NUNN: Well, it was what the original Iran agreement was aimed toward, is to get rid of the highly enriched material, which has happened, and to prevent production of other highly enriched material. And Iran is going to move in that direction. We pulled out of the treaty. In my view, it was a dreadful mistake for United States to pull out, having led the other countries of the world to put pressure on Iran, which led to the agreement that bought us at least 15 years in terms of a verifiable prohibition against production of nuclear materials, which could lead to the production of nuclear weapons.

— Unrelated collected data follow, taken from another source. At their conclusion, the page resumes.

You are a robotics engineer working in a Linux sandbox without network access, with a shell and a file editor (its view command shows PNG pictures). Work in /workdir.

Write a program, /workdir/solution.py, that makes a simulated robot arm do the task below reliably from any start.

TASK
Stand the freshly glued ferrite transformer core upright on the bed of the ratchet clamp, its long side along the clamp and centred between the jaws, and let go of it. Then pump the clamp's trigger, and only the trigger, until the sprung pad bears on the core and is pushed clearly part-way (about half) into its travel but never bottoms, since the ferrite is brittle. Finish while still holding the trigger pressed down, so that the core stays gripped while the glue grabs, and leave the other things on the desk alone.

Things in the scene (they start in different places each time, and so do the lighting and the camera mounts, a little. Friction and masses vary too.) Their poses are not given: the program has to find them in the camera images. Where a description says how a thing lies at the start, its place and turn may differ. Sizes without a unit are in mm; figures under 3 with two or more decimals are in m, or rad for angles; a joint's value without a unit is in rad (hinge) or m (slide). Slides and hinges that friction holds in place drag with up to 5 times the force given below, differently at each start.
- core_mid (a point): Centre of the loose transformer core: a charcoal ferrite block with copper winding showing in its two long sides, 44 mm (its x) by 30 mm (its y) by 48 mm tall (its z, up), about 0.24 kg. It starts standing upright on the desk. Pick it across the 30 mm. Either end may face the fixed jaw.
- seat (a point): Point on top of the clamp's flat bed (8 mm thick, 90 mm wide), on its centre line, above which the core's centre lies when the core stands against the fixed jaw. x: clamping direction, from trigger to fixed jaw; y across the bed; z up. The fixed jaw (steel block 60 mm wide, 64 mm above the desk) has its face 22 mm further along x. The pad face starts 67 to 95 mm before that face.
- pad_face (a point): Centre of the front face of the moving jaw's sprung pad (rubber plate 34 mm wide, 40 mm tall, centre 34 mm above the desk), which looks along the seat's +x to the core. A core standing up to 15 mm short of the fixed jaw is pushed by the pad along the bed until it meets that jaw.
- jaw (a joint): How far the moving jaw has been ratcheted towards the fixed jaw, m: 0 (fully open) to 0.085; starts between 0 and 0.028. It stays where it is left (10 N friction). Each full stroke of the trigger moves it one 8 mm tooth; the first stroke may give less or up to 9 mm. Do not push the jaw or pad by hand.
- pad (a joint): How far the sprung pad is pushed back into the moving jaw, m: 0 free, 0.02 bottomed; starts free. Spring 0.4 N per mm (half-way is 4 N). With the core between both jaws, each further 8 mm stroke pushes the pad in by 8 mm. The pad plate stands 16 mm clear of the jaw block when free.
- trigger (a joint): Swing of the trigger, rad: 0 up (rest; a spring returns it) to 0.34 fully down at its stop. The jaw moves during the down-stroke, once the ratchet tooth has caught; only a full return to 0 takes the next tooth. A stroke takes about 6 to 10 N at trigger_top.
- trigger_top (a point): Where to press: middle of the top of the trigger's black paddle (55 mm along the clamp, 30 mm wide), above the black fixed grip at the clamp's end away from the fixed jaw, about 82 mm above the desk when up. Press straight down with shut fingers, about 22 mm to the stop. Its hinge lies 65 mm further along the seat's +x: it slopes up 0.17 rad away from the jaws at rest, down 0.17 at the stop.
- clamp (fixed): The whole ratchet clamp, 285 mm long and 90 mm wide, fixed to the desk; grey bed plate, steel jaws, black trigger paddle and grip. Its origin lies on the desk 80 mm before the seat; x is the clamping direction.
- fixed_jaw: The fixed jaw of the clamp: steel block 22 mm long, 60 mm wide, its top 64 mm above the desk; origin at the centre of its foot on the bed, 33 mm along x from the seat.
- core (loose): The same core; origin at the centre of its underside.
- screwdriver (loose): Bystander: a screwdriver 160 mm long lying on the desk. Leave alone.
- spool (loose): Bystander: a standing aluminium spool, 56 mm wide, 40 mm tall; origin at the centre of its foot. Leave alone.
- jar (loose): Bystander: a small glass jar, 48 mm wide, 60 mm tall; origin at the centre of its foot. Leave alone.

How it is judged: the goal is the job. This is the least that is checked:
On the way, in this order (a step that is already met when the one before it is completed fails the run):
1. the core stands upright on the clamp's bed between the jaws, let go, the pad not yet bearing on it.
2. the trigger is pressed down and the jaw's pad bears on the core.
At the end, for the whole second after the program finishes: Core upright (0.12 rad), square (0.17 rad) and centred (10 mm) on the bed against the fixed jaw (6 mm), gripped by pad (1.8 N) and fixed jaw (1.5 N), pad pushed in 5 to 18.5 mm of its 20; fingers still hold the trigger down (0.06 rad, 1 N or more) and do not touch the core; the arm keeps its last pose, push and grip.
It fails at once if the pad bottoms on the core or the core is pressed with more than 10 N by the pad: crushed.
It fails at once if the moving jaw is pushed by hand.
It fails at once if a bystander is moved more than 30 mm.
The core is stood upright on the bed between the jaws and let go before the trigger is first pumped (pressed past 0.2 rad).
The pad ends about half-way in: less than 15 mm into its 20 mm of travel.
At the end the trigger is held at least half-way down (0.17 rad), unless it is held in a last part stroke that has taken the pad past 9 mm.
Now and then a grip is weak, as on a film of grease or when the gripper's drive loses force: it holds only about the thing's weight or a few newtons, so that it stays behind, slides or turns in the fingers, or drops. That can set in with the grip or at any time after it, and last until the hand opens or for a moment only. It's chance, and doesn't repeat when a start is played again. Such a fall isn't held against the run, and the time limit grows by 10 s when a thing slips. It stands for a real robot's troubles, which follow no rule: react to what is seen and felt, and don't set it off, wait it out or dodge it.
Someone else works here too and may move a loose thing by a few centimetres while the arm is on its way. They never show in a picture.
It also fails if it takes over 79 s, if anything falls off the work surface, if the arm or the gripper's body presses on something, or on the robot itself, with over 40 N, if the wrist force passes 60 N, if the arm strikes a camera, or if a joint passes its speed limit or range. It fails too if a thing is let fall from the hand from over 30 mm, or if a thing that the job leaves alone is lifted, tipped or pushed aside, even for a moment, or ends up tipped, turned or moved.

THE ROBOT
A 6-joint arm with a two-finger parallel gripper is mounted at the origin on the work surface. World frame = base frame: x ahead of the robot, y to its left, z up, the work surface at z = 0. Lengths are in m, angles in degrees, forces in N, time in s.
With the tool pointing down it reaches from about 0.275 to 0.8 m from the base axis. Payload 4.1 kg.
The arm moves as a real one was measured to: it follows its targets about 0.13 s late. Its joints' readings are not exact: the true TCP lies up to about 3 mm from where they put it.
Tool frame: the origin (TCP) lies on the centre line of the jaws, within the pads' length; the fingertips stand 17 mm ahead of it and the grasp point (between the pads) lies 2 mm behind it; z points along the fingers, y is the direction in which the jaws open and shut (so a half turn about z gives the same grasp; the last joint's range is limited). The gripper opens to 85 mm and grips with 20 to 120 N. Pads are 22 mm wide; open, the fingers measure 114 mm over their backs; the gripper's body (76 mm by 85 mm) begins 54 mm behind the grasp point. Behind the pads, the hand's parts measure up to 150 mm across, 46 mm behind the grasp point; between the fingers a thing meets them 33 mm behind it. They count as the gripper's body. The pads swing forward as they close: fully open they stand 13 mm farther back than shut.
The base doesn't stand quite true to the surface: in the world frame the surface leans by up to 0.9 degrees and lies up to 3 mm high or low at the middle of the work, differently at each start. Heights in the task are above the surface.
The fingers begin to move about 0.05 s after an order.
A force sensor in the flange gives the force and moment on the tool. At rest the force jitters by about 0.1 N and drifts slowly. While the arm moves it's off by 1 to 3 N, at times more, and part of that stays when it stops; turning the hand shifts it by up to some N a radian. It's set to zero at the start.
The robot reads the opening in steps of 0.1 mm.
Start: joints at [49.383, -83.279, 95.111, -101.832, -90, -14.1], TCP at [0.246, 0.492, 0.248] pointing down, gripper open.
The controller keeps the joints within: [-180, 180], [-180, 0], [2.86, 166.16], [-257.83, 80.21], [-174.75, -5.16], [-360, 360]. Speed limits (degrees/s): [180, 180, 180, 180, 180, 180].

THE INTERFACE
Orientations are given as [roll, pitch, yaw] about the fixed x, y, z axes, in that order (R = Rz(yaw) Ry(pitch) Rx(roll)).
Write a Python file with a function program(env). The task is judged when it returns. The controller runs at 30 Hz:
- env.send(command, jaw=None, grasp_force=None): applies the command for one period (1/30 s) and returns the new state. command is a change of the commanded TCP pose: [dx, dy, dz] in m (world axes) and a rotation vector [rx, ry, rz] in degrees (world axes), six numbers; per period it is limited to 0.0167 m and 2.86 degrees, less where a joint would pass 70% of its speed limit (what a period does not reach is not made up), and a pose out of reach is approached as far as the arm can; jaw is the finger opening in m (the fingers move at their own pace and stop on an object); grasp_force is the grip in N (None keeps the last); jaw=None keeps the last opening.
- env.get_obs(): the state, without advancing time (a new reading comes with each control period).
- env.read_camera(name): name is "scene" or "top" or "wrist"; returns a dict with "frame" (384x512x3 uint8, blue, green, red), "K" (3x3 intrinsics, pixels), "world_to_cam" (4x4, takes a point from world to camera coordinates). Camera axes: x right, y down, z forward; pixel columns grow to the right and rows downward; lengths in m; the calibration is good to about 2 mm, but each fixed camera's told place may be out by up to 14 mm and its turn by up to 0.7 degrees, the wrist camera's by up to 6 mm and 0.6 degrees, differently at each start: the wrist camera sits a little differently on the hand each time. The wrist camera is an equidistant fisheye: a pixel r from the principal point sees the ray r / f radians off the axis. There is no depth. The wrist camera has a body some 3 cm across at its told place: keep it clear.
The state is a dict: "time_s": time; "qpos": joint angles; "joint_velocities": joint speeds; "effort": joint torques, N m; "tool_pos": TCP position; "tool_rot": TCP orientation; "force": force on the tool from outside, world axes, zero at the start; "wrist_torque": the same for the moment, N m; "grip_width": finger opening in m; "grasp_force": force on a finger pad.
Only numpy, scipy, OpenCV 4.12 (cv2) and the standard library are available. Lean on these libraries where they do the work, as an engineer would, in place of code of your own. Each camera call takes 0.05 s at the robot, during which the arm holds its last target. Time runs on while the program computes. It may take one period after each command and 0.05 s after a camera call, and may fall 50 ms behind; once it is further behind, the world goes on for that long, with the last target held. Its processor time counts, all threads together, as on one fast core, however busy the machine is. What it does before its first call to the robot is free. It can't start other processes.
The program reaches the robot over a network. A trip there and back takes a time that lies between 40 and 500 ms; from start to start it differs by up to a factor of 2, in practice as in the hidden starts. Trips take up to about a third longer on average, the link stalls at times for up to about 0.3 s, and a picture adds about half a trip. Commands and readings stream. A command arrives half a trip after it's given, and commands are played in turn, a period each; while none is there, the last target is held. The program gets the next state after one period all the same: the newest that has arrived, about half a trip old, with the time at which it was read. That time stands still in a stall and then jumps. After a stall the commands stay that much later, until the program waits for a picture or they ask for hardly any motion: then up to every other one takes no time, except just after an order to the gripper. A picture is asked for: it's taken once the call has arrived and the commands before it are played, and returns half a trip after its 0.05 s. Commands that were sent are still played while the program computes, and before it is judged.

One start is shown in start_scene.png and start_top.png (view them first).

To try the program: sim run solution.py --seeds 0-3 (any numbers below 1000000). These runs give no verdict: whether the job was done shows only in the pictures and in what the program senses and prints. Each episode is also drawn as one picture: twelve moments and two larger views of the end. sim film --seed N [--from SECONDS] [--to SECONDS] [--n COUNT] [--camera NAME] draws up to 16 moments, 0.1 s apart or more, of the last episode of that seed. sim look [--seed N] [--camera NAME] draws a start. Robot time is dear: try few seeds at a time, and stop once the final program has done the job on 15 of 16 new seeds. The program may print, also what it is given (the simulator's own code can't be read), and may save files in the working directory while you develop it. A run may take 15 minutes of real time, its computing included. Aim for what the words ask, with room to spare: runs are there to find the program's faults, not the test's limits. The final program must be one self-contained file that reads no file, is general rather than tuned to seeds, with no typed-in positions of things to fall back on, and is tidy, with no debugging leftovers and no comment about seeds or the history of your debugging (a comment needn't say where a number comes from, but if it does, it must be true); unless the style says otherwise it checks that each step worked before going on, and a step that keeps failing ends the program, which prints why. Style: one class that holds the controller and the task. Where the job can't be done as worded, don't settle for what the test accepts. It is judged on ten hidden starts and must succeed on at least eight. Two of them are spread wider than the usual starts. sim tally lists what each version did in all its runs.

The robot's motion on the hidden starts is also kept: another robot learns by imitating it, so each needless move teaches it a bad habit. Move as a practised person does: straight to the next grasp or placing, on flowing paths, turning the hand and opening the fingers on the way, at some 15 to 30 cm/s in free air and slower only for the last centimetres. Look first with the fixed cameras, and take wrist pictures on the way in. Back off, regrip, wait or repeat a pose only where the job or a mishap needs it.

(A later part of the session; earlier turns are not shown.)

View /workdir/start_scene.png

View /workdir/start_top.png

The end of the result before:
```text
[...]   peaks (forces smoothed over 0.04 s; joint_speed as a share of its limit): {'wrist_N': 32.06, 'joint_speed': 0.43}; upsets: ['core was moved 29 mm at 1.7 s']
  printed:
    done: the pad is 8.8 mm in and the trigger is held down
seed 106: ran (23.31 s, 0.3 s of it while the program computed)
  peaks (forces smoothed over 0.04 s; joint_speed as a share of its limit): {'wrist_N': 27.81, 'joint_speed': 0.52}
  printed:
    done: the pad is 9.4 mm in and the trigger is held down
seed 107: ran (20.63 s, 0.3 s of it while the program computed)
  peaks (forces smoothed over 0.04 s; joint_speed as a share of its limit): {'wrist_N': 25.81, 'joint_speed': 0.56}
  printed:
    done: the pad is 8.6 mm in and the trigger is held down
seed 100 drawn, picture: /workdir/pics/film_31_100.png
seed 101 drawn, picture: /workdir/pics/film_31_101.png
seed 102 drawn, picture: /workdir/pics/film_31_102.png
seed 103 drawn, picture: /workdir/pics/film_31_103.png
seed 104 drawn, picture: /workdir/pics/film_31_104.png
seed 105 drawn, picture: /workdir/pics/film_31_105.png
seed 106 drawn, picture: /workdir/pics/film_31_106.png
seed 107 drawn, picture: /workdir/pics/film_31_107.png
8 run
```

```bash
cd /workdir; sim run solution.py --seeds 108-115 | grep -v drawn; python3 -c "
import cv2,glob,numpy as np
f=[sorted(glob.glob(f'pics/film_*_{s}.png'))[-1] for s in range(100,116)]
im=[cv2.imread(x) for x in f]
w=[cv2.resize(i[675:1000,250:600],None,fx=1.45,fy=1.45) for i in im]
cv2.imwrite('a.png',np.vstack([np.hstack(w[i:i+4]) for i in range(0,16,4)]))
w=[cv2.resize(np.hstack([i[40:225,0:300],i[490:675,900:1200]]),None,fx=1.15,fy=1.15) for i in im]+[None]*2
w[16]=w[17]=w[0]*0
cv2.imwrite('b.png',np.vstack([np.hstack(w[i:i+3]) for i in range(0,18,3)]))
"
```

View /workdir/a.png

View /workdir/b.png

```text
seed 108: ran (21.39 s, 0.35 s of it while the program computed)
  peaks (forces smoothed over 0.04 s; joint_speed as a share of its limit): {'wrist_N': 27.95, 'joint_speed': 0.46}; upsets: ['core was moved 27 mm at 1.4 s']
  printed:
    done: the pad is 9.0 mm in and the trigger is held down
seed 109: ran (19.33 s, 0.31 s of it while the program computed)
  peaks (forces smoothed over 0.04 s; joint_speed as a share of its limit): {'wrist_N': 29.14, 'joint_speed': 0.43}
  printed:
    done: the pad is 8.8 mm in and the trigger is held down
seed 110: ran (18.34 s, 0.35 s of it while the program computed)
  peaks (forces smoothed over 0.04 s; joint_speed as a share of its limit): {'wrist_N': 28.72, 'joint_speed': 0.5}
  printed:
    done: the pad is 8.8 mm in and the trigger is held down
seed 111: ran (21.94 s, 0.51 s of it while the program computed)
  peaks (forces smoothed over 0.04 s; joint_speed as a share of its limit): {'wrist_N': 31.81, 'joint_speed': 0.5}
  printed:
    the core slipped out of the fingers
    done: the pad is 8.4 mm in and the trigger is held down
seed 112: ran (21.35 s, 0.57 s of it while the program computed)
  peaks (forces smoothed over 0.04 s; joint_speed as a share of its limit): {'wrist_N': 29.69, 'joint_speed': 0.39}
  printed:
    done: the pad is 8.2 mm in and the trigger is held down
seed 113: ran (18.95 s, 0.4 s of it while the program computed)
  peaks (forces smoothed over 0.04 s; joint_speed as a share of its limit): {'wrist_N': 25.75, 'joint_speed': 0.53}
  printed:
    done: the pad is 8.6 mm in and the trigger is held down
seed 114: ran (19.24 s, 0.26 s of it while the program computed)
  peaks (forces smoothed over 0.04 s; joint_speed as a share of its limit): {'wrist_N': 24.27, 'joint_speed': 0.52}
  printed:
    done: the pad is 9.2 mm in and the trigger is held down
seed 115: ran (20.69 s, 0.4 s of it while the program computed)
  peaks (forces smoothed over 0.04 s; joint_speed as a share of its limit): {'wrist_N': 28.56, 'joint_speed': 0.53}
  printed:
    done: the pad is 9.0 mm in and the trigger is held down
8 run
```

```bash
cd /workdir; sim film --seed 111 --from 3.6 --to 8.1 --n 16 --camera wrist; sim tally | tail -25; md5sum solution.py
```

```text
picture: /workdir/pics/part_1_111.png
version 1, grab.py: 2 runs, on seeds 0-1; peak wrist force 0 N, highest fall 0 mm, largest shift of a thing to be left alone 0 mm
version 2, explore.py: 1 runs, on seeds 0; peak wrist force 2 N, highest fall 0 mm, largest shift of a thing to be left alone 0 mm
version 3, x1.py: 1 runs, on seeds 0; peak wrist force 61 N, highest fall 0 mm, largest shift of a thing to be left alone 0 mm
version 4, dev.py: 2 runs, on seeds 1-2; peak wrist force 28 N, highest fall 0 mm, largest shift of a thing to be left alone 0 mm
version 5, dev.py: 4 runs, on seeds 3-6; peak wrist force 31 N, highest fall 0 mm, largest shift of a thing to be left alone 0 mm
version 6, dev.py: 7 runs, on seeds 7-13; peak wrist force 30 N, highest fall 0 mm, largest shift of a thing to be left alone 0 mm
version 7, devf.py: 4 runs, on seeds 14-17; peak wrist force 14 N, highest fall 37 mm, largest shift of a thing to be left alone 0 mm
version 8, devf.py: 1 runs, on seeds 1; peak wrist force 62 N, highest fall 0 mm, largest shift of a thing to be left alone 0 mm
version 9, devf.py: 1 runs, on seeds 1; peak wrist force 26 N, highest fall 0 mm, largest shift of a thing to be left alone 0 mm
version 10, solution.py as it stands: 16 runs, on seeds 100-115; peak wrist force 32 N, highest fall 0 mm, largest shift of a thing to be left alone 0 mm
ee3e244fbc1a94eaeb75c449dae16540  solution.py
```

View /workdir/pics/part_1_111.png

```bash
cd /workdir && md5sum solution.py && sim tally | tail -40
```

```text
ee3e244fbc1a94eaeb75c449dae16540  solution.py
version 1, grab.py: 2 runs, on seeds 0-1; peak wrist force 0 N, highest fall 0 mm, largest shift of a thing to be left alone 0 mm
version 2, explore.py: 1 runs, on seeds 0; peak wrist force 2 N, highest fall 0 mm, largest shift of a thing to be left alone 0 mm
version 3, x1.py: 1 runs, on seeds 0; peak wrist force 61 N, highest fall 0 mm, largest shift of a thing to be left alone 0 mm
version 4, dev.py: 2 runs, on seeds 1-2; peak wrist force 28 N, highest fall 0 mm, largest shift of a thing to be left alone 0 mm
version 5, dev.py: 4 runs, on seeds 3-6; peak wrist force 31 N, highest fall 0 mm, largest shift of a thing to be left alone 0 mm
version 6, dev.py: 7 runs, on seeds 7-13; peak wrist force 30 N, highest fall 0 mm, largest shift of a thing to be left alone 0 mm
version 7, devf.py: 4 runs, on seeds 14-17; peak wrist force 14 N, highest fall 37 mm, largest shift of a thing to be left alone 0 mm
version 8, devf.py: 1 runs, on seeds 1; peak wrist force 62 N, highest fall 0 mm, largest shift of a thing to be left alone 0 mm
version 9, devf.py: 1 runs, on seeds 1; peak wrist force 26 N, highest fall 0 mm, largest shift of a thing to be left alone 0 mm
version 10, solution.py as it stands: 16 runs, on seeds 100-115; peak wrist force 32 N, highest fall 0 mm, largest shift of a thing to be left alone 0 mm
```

So it was, I think, a very bad mistake for the United States to pull out of that agreement, particularly since there was no Plan B, no Plan B at all, in terms of how to deal with Iran. So right now it's going to be much harder for the United States to mobilize other countries to come together on anything, not just Iran, because we are seemingly disdainful, this administration, of previously negotiated treaties that involve many countries in the world.
WESTIN: Senator, finally, you won a lot of elections in your career, going all the way back to Georgia’s State Legislature. Explain the political system, because when you come on and talk about these things, they seem pretty important, and yet I don't hear any discussion at all among the Democratic candidates on the stage, debating stage, from President Trump or anyone else. What's wrong with the political system that we're not talking about this?
NUNN: Well, of course, the Russians interfered in our election, and we have crossed up with the Russians in the Middle East and in Ukraine and so forth, and so people are sort of angry at Russia, and nobody dares touch Russia. It's the third rail in American politics right now. But that's a very, I think, very profound mistake. We basically behave as if discussions with a country that contains enough nuclear weapons to destroy America, that talking to them is a reward for good behavior. It is not a reward for good behavior. Dialogue with the Russians is absolutely imperative for American security. And we seem to be forgetting that lesson. And the Russians of course are making their share of mistakes also in this regard.
WESTIN: Okay, Senator. Great to have you on, as always. That's Sam Nunn. He is co-chair of the Nuclear Threat Initiative.